A propósito del gusto masivo por el pop
Si bien es cierto que los intérpretes afiliados al pop en Cuba han gozado de plena aceptación social, también resulta verdad que durante mucho tiempo dicha corriente fue menospreciada por la crítica cultural en el país. Así, el género se veía vinculado por lo general con el comercialismo excesivo y con lo más pedestre desde la óptica artística. Aunque hoy la perspectiva de análisis ha cambiado en relación con lo que sucedía hasta hace poco en el contexto cubano, un texto como el que a continuación se reproduce (original del destacadísimo investigador Simon Frith) y que persigue explicar las razones del gusto masivo por el pop, a pesar de haber sido escrito hace varios años, continúa con plena vigencia, no solo en relación con la predilección por dicha manifestación sonora sino también para comprender lo que sucede a propósito de la atracción mayoritaria por otras expresiones de la música popular.
¿Por Qué Nos Gusta El Pop?: 4 Tesis
Simon Frith
La primera razón por la cual disfrutamos de la música popular se debe a su uso como respuesta a cuestiones de identidad: usamos las canciones del pop para crearnos a nosotros mismos una especie de autodefinición particular, para darnos un lugar en el seno de la sociedad. El placer que provoca la música pop es un placer de identificación con la música que nos gusta, con los intérpretes de esa música, con otras personas a las que también les gusta-. Y es importante señalar que la producción de identidad es también una producción de no-identidad, en un proceso de inclusión y de exclusión. Éste es uno de los aspectos más sorprendentes del gusto musical. No sólo sabemos qué es lo que nos gusta; también tenemos una idea muy clara de qué es lo que no nos gusta y llegamos a referirnos a la música que aborrecemos en términos muy agresivos. Como han mostrado todos los estudios sociológicos sobre los consumidores de pop, los fans se definen a sí mismos de manera muy precisa a partir de sus preferencias musicales. Éstos se identifican con determinados géneros o ídolos, y estas elecciones en el plano musical revisten mucha más trascendencia que el hecho de que les guste o no una determinada película o un programa de televisión.

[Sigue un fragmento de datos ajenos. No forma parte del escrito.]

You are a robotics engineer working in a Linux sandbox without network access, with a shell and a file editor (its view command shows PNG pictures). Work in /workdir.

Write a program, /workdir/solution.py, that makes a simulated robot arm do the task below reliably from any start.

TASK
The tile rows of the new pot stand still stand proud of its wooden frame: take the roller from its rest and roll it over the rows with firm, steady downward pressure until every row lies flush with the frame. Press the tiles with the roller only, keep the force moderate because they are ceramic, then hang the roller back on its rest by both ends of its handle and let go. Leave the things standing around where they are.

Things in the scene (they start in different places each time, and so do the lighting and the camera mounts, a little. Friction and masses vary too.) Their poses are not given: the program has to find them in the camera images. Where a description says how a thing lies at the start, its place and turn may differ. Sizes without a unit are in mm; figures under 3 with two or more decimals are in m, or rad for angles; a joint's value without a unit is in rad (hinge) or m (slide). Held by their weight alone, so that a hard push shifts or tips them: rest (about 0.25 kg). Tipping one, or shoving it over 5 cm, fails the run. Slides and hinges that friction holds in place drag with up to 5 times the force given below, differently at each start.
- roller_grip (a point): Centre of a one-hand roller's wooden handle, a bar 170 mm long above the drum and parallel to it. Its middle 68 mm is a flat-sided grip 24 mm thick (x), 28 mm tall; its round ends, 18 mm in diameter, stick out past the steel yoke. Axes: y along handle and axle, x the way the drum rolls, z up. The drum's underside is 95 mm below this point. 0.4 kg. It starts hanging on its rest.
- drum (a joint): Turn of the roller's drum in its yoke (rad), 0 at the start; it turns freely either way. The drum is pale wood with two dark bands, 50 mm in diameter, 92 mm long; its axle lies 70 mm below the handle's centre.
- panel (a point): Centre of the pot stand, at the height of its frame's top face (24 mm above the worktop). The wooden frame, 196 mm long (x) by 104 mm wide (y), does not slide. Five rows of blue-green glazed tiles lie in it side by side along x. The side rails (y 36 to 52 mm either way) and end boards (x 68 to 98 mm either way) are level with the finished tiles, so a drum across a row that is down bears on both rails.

La segunda función social de la música es proporcionarnos una vía para administrar la relación entre nuestra vida emocional pública y la privada. A menudo se señala -aunque pocas veces se analiza- el hecho de que el grueso de las canciones populares sean canciones de amor. Esto es evidente en la música occidental de la segunda mitad del siglo XX, pero también para la música popular no-occidental, la cual está compuesta en su mayoría por románticas canciones de amor, generalmente heterosexual. Este dato es algo más que el resultado de una interesante estadística: nos revela un aspecto fundamental de los usos de la música. ¿Por qué son tan importantes las canciones de amor? Porque la gente necesita darle forma y voz a las emociones, que de otra manera no podrían expresarse sin resultar incómodas o incoherentes. Las canciones de amor son un modo de dar intensidad emocional al tipo de cosas íntimas que nos decimos entre nosotros (o a nosotros mismos) en términos que son de por sí muy poco expresivos. Es típico del lenguaje cotidiano el hecho de que nuestras declaraciones de sentimientos más intensas y reveladoras deban usar frases -«Te quiero/te amo», «¡Ayúdame!», «Tengo miedo», «Estoy enfadado»- que son de lo más aburrido y banal. Por eso nuestra cultura tiene una provisión de un millón de canciones en las cuales se dice por nosotros eso mismo, pero de un modo mucho más interesante y emotivo. Estas canciones no reemplazan nuestras conversaciones – los cantantes no van a ligar por nosotros – pero logran que nuestros sentimientos parezcan más ricos y más convincentes, incluso para nosotros mismos, que si los expresáramos en nuestras propias palabras.
La tercera función de la música popular es la de dar forma a la memoria colectiva, la de organizar nuestro sentido del tiempo. Sin duda uno de los efectos de cualquier música, no solamente la popular, es el de conseguir intensificar nuestra experiencia del presente. Por decirlo de otra manera: lo que nos da una medida de la calidad de la música es su «presencia», su capacidad para «detener» el tiempo, para hacernos sentir que estamos viviendo en otro momento, sin memoria o ansiedad alguna sobre lo que ocurrió anteriormente o sobre lo que acontecerá después. Ahí es donde entra el impacto físico de la música -la organización del ritmo y de la pulsación que la música controla-. De ahí proviene el placer que proporciona la música dance y disco: los clubes y las fiestas proveen de un contexto, de un entorno social que parecen definidos únicamente por la medida del tiempo que proporciona la música (las pulsaciones por minuto), el cual escapa al tiempo real que transcurre ahí afuera.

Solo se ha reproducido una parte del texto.